THE BIENNALE WAS weighing on me. Fresh in my mind was a plant-choked room bursting with the sounds of sirens. The room contained an artwork—was an artwork—by the Nigerian-American artist and poet Precious Okoyomon, titled To See the Earth before the End of the World (2022). Planned out like an indoor garden, the installation had curving pathways, artificial streams, and even live butterflies. Kudzu and sugarcane were planted in April, before the Biennale opened. Now seven months later, nearing the end of the exhibition, the plants have thrived and grown thick over mounds of dirt.
This was the last artwork in the Arsenale portion of the Biennale’s main exhibition, “The Milk of Dreams.” My eyes were tired from watching idea-laden videos, and the undulating layers of green offered a respite. The limited ventilation and lack of natural sunlight made the air feel heavy, still I was charmed by the overgrown wildness. Then I heard it, the sound. What at first resembled recordings of birdsong quickly morphed into a whistle; the pitch and volume climbed steadily higher and louder, until it was a blaring siren. In just a few minutes, the room went from potential refuge to a hazard. The message was clear: heed the warnings of ecological collapse; do something before it’s too late.

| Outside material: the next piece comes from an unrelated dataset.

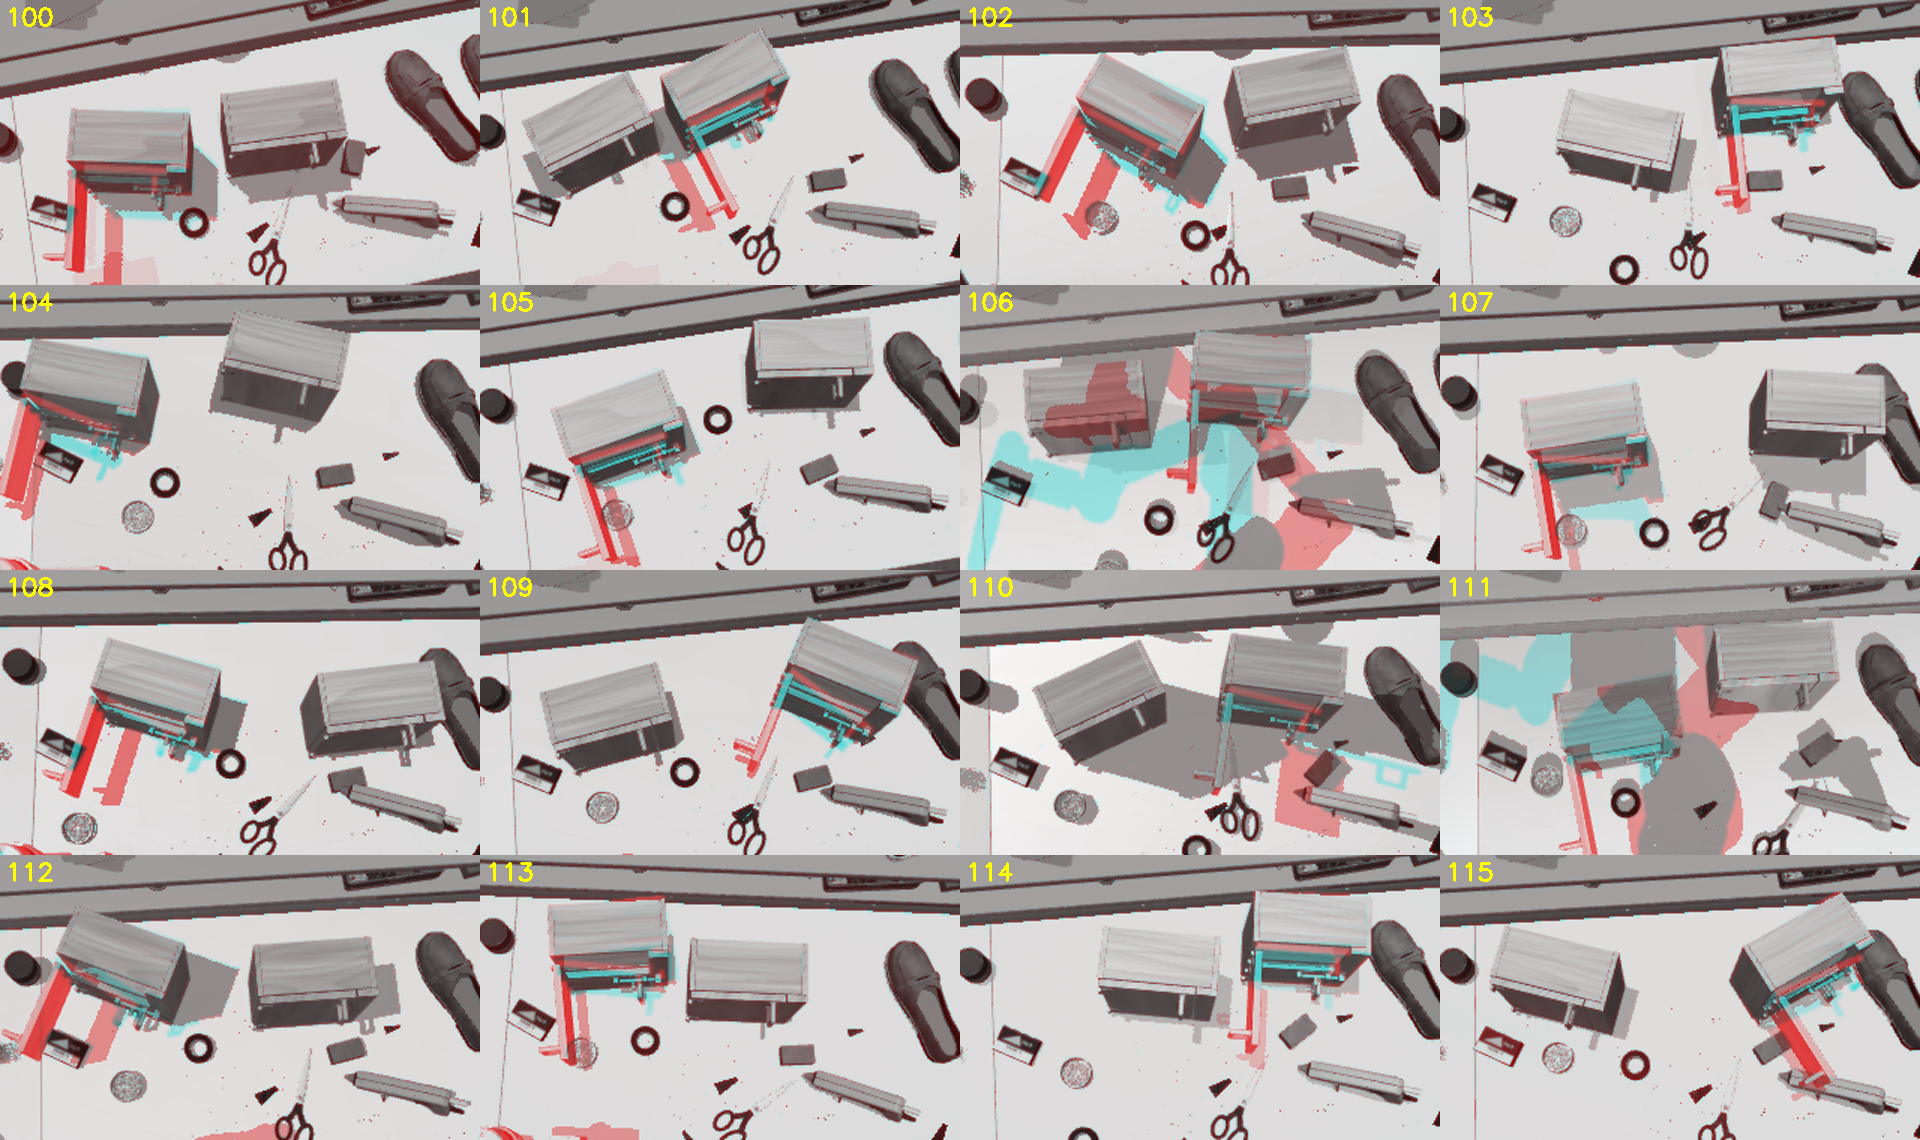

It took me a minute to refocus on the laminated paper in my hands again. The menu had been helpfully translated from Italian into French, German, and English. It was evening, but much too early for dinner. I had watched the sunset from the docks near Saint Mark’s Square, taking in the sounds of wakes hitting against the stone foundation and the gondolas. Across the water, the island of San Giorgio Maggiore and its Palladian basilica seemed to float on alternating ribbons of carmine and orange. I had picked a street at random and it brought me here, to this nearly empty restaurant. I smoothed the tablecloth with my hands like I did at home, but instead of my daughter asking me what utensils we would need for dinner, all I heard was the clicking of silverware against porcelain plates at the next table. A family of tired tourists sat in near silence, hungrily cutting into their pizzas. I stood up, thanked the host, and hurried away.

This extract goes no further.